Graphical abstract illustrating green synthesis methods of selenium nanoparticles using Rosmarinus officinalis extract and ascorbic acid, typical characterization results (UV-Vis spectroscopy and DLS size distribution).
Preparation of 1% (w/v) Rosemary Extract
Weigh 1 g dried rosemary leaves and grind to fine powder.
Add to 100 mL fresh deionized water to a beaker.
Heat to 40 °C and stir at 1800 rpm for 60 minutes.
Transfer to a centrifuge tube and centrifuge at 6000 rpm for 30 minutes.
Collect the supernatant.
Filter through Whatman No.1 OR 0.45 µm membrane.

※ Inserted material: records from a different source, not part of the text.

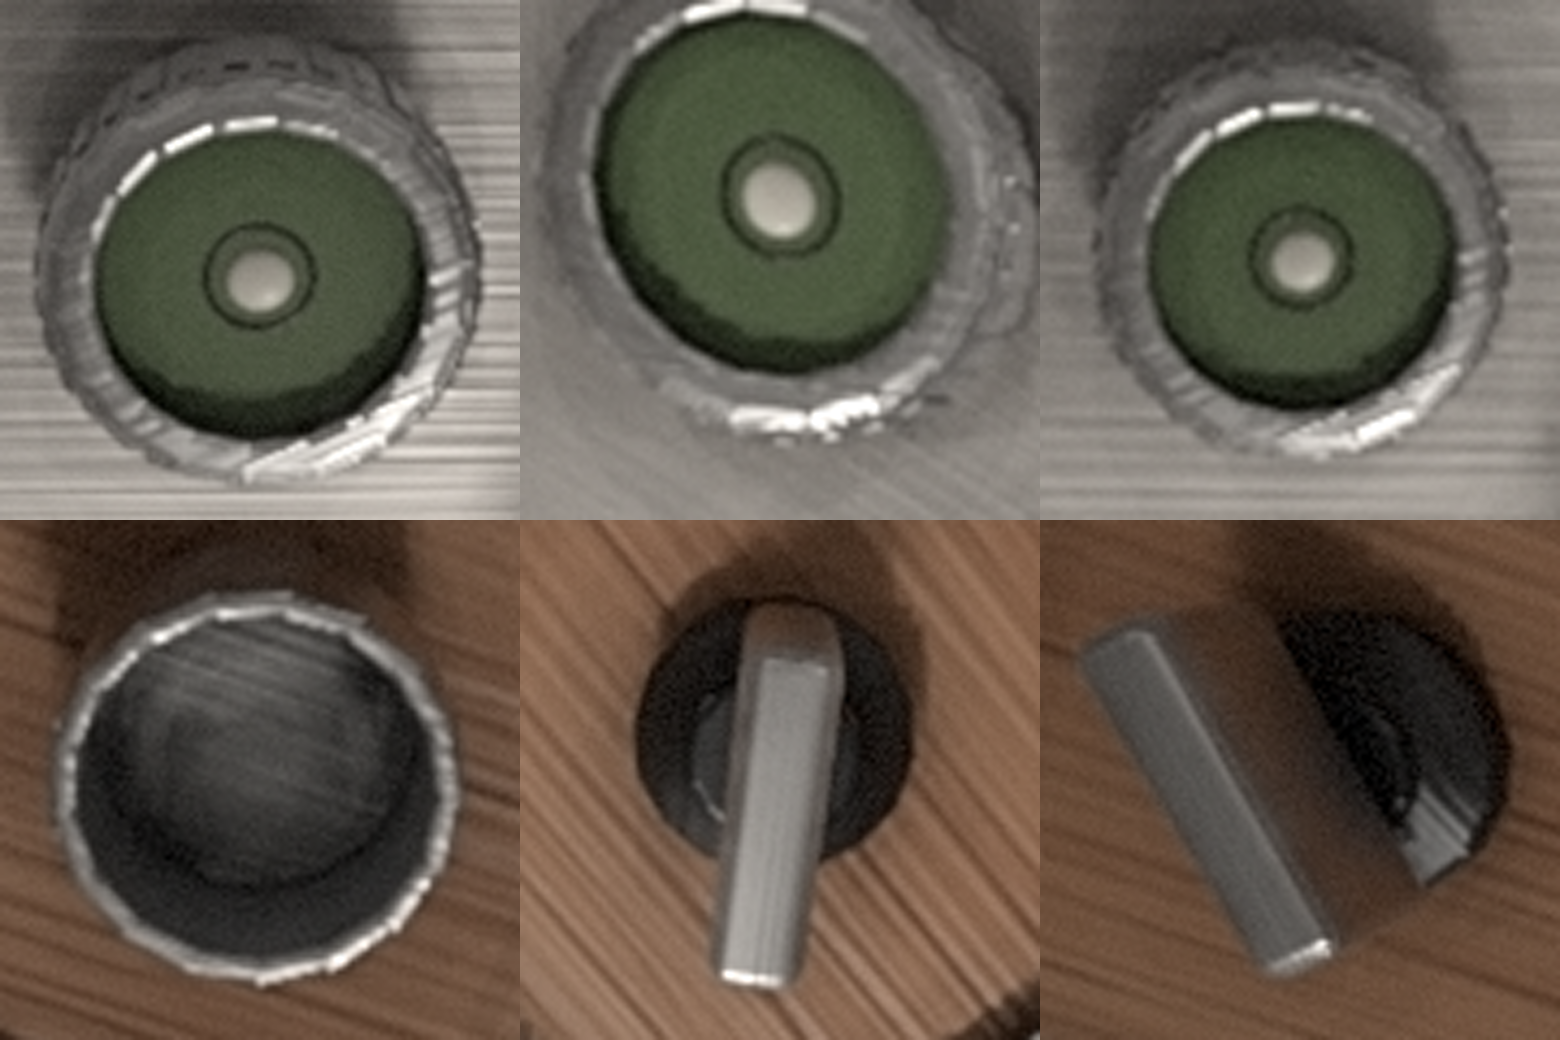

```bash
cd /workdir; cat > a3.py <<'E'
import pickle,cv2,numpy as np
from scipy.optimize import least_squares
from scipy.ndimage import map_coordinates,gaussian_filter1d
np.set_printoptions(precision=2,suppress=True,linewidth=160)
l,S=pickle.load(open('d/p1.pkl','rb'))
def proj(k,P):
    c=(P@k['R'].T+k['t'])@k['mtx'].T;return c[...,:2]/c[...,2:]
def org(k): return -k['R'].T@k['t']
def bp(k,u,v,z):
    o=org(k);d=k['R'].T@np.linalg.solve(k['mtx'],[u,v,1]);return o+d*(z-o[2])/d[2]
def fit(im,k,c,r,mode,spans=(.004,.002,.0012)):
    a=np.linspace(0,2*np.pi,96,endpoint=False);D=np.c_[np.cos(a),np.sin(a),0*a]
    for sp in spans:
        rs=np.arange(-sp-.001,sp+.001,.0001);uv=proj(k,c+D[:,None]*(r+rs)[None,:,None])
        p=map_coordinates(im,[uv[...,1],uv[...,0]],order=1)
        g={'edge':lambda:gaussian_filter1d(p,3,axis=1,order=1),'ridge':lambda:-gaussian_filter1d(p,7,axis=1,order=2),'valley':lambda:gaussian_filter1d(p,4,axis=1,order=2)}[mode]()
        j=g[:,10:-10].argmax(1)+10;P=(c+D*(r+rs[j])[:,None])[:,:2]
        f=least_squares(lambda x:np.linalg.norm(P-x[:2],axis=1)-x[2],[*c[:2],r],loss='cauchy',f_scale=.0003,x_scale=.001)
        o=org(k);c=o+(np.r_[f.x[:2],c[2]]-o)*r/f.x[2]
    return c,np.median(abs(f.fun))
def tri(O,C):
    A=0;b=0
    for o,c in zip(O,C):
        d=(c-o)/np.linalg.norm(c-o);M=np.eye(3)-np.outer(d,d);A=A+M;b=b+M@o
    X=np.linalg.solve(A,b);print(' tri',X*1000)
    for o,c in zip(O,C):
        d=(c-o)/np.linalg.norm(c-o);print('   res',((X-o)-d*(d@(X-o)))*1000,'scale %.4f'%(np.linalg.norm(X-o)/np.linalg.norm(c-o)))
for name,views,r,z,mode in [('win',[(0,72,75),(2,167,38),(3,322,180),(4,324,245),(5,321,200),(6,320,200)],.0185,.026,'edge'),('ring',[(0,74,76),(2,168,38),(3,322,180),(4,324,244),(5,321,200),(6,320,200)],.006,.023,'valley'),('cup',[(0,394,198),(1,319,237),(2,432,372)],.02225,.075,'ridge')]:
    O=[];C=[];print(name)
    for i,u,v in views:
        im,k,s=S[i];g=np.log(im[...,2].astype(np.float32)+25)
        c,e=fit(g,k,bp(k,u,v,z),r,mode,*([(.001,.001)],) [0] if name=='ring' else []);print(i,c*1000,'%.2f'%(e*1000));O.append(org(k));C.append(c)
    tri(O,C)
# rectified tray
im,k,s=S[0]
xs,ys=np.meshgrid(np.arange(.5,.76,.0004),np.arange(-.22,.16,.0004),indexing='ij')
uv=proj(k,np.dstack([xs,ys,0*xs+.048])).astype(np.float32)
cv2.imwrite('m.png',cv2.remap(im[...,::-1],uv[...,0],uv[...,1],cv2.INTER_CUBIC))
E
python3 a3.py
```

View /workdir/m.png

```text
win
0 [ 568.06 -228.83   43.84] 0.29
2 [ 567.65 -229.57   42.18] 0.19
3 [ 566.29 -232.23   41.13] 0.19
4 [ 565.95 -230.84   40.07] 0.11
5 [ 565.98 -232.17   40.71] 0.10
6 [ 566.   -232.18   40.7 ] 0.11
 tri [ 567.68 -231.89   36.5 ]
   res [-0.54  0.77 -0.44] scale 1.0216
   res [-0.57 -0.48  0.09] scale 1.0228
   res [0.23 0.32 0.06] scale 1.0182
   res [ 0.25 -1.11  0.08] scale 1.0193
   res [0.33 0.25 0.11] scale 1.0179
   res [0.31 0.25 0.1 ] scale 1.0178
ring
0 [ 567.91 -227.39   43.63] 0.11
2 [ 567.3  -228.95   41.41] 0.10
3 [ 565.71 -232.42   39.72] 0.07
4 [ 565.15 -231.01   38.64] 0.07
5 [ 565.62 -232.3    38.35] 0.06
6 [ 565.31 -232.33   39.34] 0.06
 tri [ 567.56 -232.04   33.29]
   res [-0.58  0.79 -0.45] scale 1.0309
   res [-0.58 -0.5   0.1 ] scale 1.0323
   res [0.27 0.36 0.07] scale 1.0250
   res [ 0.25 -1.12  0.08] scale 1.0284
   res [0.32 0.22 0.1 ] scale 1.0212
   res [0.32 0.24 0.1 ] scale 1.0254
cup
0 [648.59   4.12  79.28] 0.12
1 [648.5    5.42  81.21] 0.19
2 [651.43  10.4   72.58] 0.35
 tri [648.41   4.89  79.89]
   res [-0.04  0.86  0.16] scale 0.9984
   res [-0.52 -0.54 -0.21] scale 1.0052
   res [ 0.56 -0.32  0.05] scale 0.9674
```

Store at 4 °C (use within 24–48 hours).
Preparation of Stock Solutions
Dissolve 0.263 g Na₂SeO₃ in 100 mL DI water.
Dissolve 0.176 g ascorbic acid in 100 mL DI water.
Prepare fresh; sensitive to oxidation.
SeNPs Synthesis Procedures
Heat 20 mL Na₂SeO₃ to 60 °C.
Add 20 mL rosemary extract dropwise over 2–4 minutes while stirring, then continue stirring for 30 minutes total.
Add 20 mL 10 mM ascorbic acid dropwise over 3–5 minutes while stirring, then continue stirring for 30 minutes total.
Incubate at 37 °C for 48 hours.
Purification
Centrifuge at 8000 rpm for 20 minutes.
Discard supernatant.
Resuspend pellet in DI water.
Repeat 2–3 times.
Rosemary-capped NPs may require 10–12k rpm.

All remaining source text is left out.